Глава двадцать восьмая
Карлсон устало зевнул и подозвал к себе Алексея.
– В общем, Малыш, картина более-менее ясна. Проводив мужа в командировку, Хрипунова пригласила в гости другого мужчину – судя по свидетельским показаниям, генерала Павла Чухлова. Это подтверждает и визитная карточка Чухлова, лежащая возле телефона.
Подполковник подошел к сервированному столику, плеснул в пустой бокал «Бифитер», щедро добавил мартини, поболтал. Раскачиваясь с пяток на носки и любуясь отсветом пламени в дымчатом свиле богемского стекла, подполковник продолжал:
– А муженек-то, как на грех, заметил дымок над трубой, и сообразил, что дыма без огня не бывает… Похоже, его мнимая поездка в Лондон – своего рода провокация. Он ждал чего-то подобного и заранее планировал застукать жену с любовником. Согласно показаниям доктора Градова, Хрипунов думал, что это его телохранитель Шаргин. Шаргин отрицает, что у него была связь с женой хозяина… Однако он был поблизости во время убийства и роль его во всей этой истории мне еще до конца не ясна. Хотя его показания полностью вписываются в показания Градова и Ардашкиной.
Карлсон заглянул в самое дно бокала.
– Старуха Ардашкина заявляет, что визитер был в шинели и фуражке. Хрипунов опознал в человеке, который нанес ему удар кочергой, генерала Чухлова. Как была убита его жена, Хрипунов не видел, потерял сознание.
Подполковник позволил себе слегка промочить горлышко.

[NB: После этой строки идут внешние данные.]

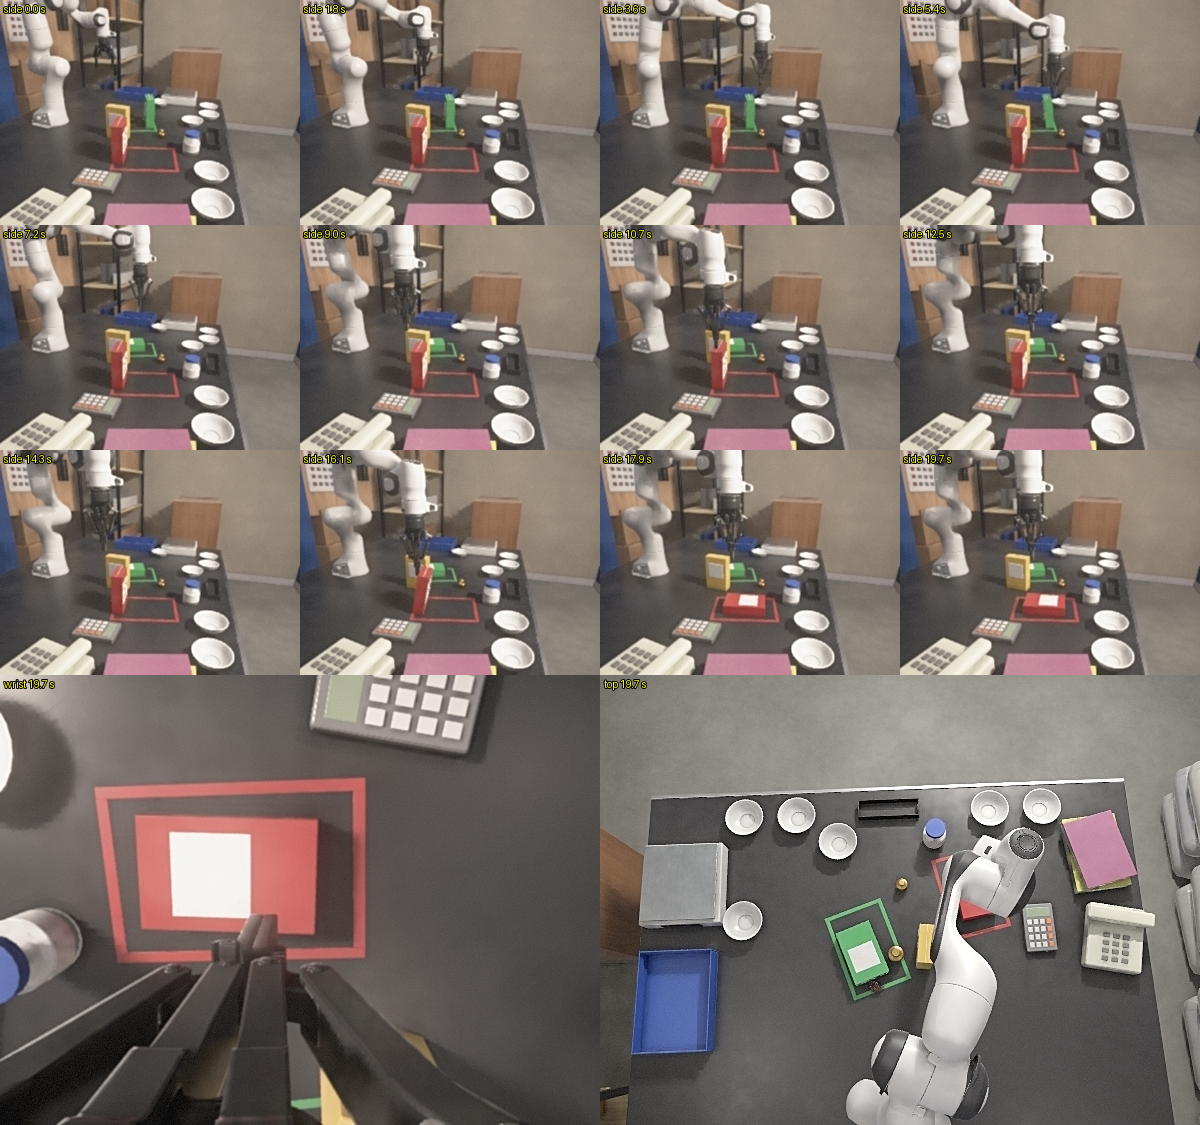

– Итак, складывается определенная последовательность событий. Поняв, что у Елены кто-то есть, Марат Петрович ринулся к себе в коттедж. Мог бы, между прочим, прихватить с собой доктора Градова, но, видно, гордость не позволила. Заплатить за такой снобизм пришлось собственной жизнью… Хрипунов недооценил своего соперника. Вместо того, чтобы на коленях умолять о пощаде, генерал хватил Марата Петровича кочергой – видимо, как раз в этот момент ворошил угли в камине. Елена запаниковала, сочтя мужа убитым. Закричала… И Чухлов, будучи человеком военным, принял молниеносное решение избавиться и от нее, как от свидетеля убийства. Но бить женщину по голове кочергой – это, извините, моветон. И он застрелил ее из табельного пистолета Макарова. Чухлов уже не раз бывал здесь и мог знать о втором выезде из поселка. Туда он и направил свою «Волгу». Вот почему сторож на главных воротах не видел, как выезжала машина генерала.